A novel copper (II) hydrotalcite catalyst has been investigated for its use in the cascade synthesis of β-hydroxy triazoles. It is found to be a dynamic catalyst for regioselective organic synthesis in water. The copper (II) hydrotalcite catalyst, in various Cu[thin space (1/6-em)]:[thin space (1/6-em)]Al molar ratios, was prepared by adopting a coprecipitation method and characterized using different techniques. The three component (epoxides, sodium azide and terminal alkynes) reactions under investigation were performed in water at ambient temperature without any additives. The formation of 2-azido alcohol, generated in situ, was observed to be the key step in the [3+2] cycloaddition of the click reaction. The optimized reaction procedures described herein are not only regioenriched and high yielding but also eco-friendly.


1. Introduction

Due to increasing concern about the environment, there has been great interest in the development of organic chemical processes that use more environmentally benign alternatives in terms of product selectivity, operational simplicity and environmental safety.1 Therefore, we have been working on a new class of eco-friendly heterogeneous catalysts that are easy to prepare, handle and recycle. Multicomponent reactions (MCRs) have been attracting considerable attention in recent years as they are convergent, exhibit economy of the steps and often atom economy, since most of the incoming atoms are linked together in a single product.

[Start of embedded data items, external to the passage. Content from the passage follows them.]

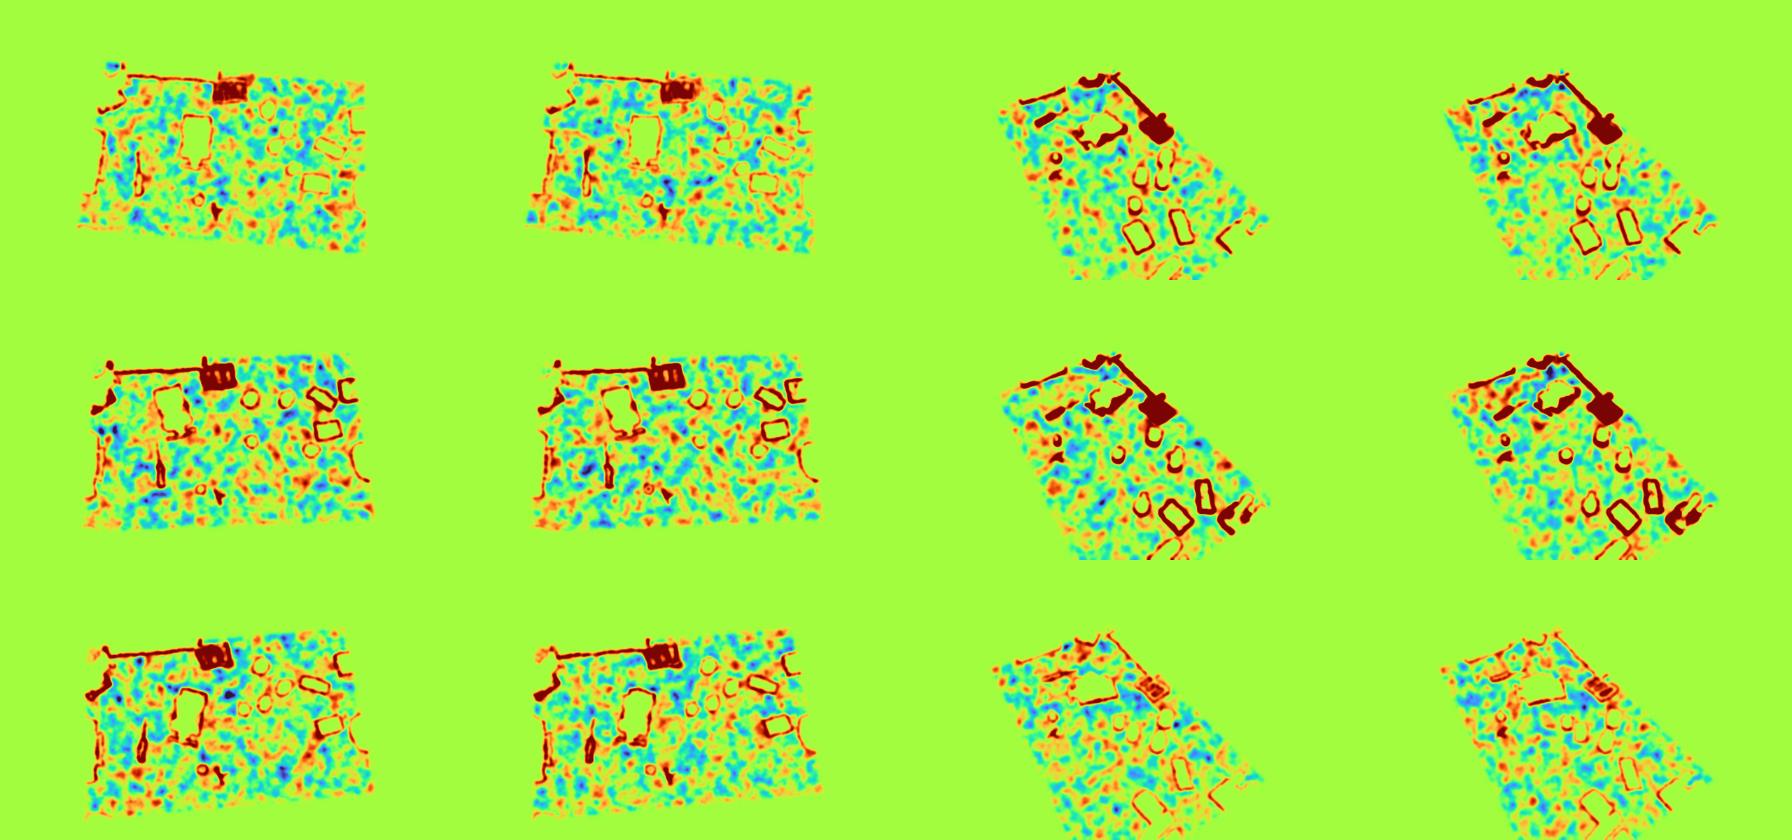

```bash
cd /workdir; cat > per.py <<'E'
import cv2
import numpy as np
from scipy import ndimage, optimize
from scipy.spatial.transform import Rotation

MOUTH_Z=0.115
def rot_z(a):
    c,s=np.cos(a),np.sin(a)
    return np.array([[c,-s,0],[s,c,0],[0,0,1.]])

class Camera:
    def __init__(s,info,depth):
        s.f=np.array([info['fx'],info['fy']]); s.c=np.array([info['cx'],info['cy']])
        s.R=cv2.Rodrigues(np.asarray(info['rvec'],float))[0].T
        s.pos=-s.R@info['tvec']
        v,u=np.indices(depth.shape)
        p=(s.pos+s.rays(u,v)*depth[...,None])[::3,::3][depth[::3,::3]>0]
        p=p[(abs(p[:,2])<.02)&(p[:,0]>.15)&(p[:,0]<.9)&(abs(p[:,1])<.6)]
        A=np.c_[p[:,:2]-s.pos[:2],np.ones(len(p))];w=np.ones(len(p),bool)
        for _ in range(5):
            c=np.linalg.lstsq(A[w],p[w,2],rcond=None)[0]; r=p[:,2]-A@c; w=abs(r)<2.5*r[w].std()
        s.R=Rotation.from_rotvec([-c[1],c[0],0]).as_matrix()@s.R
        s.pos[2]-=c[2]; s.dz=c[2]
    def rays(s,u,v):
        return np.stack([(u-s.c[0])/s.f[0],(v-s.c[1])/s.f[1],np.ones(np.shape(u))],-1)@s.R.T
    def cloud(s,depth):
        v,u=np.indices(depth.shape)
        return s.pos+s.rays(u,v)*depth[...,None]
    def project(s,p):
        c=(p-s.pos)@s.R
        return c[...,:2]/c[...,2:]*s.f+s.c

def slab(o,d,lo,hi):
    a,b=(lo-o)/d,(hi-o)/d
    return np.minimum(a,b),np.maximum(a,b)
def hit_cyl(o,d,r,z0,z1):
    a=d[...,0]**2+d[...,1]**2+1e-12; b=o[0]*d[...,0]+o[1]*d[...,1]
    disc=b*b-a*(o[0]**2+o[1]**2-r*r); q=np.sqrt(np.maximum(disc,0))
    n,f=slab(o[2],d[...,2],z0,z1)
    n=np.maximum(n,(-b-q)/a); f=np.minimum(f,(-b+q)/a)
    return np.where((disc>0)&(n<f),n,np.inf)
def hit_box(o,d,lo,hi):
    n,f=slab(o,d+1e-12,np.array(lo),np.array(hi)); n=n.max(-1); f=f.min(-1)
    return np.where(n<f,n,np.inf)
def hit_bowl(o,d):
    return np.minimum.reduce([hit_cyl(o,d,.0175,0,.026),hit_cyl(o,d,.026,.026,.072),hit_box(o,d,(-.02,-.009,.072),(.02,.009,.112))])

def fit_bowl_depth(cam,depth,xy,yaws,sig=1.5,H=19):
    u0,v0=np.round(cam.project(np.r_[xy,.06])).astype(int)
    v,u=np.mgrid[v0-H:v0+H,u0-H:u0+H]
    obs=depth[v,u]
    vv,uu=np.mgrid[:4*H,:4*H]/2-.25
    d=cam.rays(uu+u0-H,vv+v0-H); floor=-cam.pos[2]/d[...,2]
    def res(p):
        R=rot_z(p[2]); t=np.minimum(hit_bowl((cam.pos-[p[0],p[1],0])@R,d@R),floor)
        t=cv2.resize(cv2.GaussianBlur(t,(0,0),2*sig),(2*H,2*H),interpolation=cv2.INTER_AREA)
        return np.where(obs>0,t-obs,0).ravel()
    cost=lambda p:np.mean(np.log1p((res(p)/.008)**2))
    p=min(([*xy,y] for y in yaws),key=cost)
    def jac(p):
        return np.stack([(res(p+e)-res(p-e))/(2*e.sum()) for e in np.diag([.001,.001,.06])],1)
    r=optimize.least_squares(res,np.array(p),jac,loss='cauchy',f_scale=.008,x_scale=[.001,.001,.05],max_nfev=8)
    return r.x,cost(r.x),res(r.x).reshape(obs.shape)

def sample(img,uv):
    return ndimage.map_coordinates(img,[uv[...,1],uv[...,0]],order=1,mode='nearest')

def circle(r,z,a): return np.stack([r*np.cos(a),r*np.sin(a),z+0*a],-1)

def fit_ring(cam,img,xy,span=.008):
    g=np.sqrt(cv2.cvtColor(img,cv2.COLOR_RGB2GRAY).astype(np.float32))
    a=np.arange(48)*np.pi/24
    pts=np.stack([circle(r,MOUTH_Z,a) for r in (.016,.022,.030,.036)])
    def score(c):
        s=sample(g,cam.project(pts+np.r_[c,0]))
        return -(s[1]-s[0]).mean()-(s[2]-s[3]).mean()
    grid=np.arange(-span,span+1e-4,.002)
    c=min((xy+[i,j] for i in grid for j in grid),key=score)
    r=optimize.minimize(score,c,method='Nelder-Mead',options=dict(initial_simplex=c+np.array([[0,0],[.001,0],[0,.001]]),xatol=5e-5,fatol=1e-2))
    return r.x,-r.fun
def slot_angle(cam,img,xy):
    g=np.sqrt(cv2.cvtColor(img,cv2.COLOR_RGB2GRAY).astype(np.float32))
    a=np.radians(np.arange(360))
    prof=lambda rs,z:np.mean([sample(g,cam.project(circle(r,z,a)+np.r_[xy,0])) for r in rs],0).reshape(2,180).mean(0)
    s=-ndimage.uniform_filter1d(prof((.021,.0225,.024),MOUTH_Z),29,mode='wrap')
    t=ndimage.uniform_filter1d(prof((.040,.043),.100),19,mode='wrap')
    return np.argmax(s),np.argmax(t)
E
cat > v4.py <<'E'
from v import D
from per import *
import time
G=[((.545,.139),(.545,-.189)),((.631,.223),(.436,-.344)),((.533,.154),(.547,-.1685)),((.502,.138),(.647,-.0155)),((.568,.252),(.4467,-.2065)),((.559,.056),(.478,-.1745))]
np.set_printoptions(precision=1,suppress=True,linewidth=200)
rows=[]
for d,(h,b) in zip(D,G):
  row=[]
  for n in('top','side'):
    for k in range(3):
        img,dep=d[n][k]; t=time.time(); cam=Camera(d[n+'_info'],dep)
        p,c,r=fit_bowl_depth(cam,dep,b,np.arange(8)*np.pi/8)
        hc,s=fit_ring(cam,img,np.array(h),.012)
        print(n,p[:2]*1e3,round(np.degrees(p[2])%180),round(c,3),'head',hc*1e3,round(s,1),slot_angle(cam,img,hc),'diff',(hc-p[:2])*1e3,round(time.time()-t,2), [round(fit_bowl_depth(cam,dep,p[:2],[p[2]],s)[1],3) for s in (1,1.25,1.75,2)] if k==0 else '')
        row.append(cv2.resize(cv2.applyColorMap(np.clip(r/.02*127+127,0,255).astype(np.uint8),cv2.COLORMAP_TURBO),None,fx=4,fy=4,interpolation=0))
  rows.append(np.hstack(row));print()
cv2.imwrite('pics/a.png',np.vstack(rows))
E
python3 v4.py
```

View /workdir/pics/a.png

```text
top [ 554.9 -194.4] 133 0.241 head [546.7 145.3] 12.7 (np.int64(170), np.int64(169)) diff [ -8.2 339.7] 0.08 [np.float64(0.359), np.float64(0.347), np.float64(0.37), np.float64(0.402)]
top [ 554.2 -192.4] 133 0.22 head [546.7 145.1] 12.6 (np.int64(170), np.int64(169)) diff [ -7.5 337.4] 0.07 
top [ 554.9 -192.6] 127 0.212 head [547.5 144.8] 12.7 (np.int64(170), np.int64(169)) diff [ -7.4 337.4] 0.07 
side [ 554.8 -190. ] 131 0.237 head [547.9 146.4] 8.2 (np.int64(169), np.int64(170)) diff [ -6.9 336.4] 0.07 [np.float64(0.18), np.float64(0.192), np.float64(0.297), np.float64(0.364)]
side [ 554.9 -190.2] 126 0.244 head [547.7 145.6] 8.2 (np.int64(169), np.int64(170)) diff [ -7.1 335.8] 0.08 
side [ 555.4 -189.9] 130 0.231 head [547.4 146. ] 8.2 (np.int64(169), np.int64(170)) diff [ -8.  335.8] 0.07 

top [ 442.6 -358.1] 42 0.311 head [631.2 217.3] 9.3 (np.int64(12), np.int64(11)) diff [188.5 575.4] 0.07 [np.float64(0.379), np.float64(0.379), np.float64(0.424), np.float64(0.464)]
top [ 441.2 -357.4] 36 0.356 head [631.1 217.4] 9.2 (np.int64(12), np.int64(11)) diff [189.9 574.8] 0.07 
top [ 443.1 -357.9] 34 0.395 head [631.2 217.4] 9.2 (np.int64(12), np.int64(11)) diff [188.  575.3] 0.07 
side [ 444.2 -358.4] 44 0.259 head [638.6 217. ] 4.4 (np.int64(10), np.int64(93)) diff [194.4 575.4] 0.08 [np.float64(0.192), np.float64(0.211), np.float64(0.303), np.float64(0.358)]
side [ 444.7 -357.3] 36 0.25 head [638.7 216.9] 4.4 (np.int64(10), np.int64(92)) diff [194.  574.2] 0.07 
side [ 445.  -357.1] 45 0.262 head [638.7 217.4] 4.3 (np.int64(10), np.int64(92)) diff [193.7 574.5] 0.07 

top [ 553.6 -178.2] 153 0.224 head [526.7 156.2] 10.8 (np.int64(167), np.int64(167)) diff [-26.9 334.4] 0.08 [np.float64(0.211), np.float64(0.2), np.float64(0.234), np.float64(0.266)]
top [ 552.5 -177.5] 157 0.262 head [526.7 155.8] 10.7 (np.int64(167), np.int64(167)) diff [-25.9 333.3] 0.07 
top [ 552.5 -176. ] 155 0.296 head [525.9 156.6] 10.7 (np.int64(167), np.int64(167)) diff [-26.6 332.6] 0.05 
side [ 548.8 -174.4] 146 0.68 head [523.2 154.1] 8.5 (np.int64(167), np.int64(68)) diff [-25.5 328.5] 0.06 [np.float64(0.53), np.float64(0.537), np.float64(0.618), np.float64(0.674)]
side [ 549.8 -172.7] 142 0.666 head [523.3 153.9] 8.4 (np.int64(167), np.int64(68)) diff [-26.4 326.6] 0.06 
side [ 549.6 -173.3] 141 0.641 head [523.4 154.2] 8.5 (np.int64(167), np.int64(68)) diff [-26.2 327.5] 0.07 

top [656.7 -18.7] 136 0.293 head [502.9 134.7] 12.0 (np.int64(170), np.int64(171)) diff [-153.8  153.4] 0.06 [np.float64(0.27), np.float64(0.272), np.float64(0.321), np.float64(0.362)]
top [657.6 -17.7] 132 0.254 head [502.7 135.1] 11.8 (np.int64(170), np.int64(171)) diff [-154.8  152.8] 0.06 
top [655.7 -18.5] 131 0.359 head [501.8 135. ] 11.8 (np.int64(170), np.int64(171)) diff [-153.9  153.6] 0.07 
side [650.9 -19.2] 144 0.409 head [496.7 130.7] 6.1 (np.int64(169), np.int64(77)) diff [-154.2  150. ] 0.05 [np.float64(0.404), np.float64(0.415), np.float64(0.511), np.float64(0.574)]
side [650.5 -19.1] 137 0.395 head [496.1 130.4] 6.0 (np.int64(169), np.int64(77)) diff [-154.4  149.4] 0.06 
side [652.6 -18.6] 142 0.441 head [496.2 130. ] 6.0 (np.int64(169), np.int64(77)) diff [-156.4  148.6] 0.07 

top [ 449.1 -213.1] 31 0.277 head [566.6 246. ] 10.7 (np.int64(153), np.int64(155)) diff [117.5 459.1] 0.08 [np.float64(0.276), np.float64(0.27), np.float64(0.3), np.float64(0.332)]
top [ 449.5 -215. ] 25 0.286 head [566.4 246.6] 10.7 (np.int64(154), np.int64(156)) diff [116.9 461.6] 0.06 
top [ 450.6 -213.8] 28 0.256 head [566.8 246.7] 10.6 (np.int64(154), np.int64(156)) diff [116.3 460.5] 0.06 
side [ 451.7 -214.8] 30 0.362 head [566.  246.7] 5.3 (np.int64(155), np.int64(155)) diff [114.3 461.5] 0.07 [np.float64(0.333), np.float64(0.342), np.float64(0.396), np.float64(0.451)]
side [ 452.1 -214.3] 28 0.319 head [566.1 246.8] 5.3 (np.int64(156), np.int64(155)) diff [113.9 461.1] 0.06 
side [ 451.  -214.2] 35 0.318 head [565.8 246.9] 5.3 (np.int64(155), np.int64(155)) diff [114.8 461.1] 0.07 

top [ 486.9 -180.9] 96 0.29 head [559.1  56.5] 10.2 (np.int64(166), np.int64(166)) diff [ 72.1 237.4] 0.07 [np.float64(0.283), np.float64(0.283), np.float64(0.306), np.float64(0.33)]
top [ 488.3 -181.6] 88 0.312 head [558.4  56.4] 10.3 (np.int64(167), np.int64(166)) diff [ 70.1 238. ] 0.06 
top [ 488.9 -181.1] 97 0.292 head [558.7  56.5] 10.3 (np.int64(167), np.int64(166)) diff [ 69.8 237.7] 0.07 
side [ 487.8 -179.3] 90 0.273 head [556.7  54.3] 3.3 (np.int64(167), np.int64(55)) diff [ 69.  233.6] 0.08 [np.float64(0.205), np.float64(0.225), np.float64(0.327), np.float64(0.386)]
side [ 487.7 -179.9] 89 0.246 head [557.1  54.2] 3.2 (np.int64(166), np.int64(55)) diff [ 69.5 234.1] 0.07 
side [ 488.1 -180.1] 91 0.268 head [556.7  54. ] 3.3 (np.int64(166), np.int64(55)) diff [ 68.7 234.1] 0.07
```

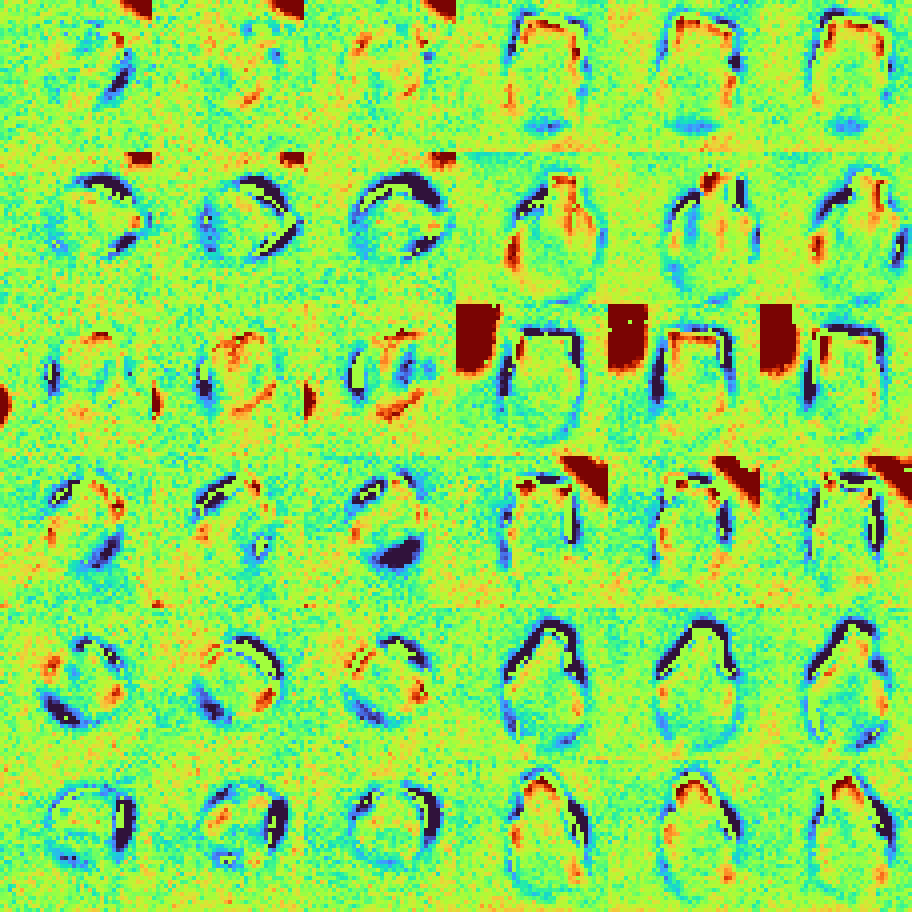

Combining all these aspects in a heterogeneous and eco-friendly catalysis would reinforce the greening of such reactions for the progression of industrial implementation. On those lines, MCRs have emerged as powerful tools in modern synthetic organic chemistry as well as in the field of drug discovery.2

Click chemistry was first introduced by Sharpless and co-investigators3 in 2001. It describes a modular approach to organic synthesis towards the assembly of new molecular entities. Huisgen 1,3-dipolar cycloadditions4 unite two unsaturated reactants and provide rapid access to an enormous number of diverse five-membered heterocyclic compounds. In heterocyclic chemistry, triazoles are treated as particularly important scaffolds, which exhibit an ample spectrum of biological activities and are widely employed as pharmaceuticals and agrochemicals.5 [3+2] Cycloaddition of azides with alkynes to produce 1,2,3-triazoles has emerged as an extremely helpful leading example of “click chemistry”, and a key step in the first series of click backbone amide linkers.6 These motifs (1,2,3-triazoles) generate large numbers of peptides, oligosaccharides,7 natural product analogues8 and drug-like molecules with significant biological properties including anti-HIV activity9 and antimicrobial activity against Gram positive bacteria. They are also useful in bioconjugate chemistry.10

Many catalysts have been investigated for use in the click reaction, including Zn/C with DMF at 50 °C,11 CuNPs with Et3N and THF at 65 °C,12 latent-[(SIPr)CuCl] with DMSO,13 and a CuI catalyst with TBTA ligand in t-BuOH.14 However, very few catalysts have been studied for the construction of β-hydroxy triazoles, which typically employs epoxides and a 1,3-dipolar cycloaddition using, for example, halohydrin dehalogenase (HheC), CuSO4 with a buffer and sodium ascorbate,15 enzymatic reduction of α-azidoacetophenone,16 or CuSO4·5H2O with a sodium ascorbate additive.17 Nevertheless, most of these procedures are characterized by various drawbacks such as insignificant reactivity, use of volatile organic solvents, requirement of additives, high reaction temperatures, low yields and the formation of undesired side products such as bistriazole, diacetylenes, etc.18 Furthermore, most of the above-mentioned approaches are mostly homogeneous in nature. The present investigation was undertaken against the aforesaid background.

2. Experimental section

Preparation of CuII–hydrotalcite (CuII–HT) catalysts

The CuII–HT catalysts under investigation were synthesized by adopting a coprecipitation method. In a typical procedure, solution A containing the requisite quantities of Cu(NO3)2·6H2O and Al(NO3)3·9H2O (Cu/Al mole ratios = 2[thin space (1/6-em)]:[thin space (1/6-em)]1, 3[thin space (1/6-em)]:[thin space (1/6-em)]1 and 4[thin space (1/6-em)]:[thin space (1/6-em)]1; all chemicals are Fluka, AR grade) precursors and solution B containing the base mixture (1[thin space (1/6-em)]:[thin space (1/6-em)]1 volume of 2 M NaOH and 1 M Na2CO3) were prepared separately in distilled water. Both solutions A and B were added slowly and simultaneously to a beaker containing distilled water with continuous stirring. A constant pH∼9 was maintained throughout the addition. Afterwards, the formed precipitates were filtered off, washed thoroughly with distilled water until the pH reached 7 and dried at 373 K for 12 h.

Catalyst characterization

The X-ray powder diffraction (XRD) patterns were acquired with a Siemens D-5005 diffractometer using a Ni-filtered Cu-Kα radiation (0.15418 nm) source and a Scintillation counter detector. The XRD phases present in the samples were identified with the help of JCPDS data files. The FTIR spectra were recorded on a Nicolet 740 FT-IR spectrometer at ambient conditions, using KBr disks, with a nominal resolution of 4 cm−1 and an average of 100 spectra.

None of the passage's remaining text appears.